In my last blog posting, I discussed Windows 7 File Recovery in Windows 8, which is basically a way to back up and restore your computer. This posting will discuss the other Windows 8 recovery option, which uses a USB device instead of a CD / DVD.
Unlike the option discussed in my last posting, this option does not allow backing up data. It will only allow you to recover you computer to its factory condition (like a new PC). You can also use this recovery option to troubleshoot your computer even if it can’t start.
To access this recovery option, open the control panel and type “recovery” in the search box. You will see Windows 7 File Recovery followed by Recovery. Click on Recovery. Next, click Create A Recovery Drive.
If you leave the “Copy the recovery partition from the PC to the recovery drive box” checked, the USB device will be able to work even if the recovery partition is damaged on the hard drive.

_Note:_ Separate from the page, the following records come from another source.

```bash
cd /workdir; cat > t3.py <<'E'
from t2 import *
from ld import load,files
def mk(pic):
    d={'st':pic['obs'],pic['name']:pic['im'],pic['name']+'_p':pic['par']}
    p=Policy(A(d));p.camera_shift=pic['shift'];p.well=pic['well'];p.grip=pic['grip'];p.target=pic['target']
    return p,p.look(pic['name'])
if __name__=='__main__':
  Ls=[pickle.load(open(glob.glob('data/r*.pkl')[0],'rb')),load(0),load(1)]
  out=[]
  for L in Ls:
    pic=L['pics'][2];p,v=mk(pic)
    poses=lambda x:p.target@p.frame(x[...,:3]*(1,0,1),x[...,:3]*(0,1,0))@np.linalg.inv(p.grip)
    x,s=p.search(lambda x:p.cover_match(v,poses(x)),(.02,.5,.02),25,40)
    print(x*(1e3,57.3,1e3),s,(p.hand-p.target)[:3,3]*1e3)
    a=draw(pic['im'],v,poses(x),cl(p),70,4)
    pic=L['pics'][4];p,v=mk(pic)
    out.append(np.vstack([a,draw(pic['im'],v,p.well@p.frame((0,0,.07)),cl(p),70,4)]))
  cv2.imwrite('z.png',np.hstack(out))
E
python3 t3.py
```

Selecting this option will require more space (a larger USB drive). From this point forward, just follow the instructions on the screen. For additional information concerning recovery drives, consult Microsoft at the following URL: http://windows.microsoft.com/en-us/windows-8/create-usb-recovery-drive
To use the recovery drive:
- Insert the USB device
- Swipe from the right-hand side of the screen or place you mouse in the upper right-hand corner of the screen.
- Click Settings
- Click Change PC Settings
- Click General
- Click Restart Now under the Advanced Startup Options section
- Follow the instructions after the computer reboots
While Windows 8 is completely different from any other version of Windows, it doesn’t appear that Microsoft will be reversing this major change. Windows 8.1 is due out soon (it’s currently available in beta). Although there were promises of putting the start button back, my download showed something “like” a start button, but it’s not exactly the same. On a recent trip, I saw many Windows 8 computers in a large computer store with actual start buttons, but I have not taken the time to determine what third party program / app is making this option possible.
The best tip I can give you for running your old software is to right-click on the software icon, select properties, click the Compatibility tab, click Change settings for all users, and run the program in compatibility mode for Windows XP (Service Pack 3). Also, check the Run this program as an administrator. These changes have enabled me to run many of my older programs. Google has also been my best friend.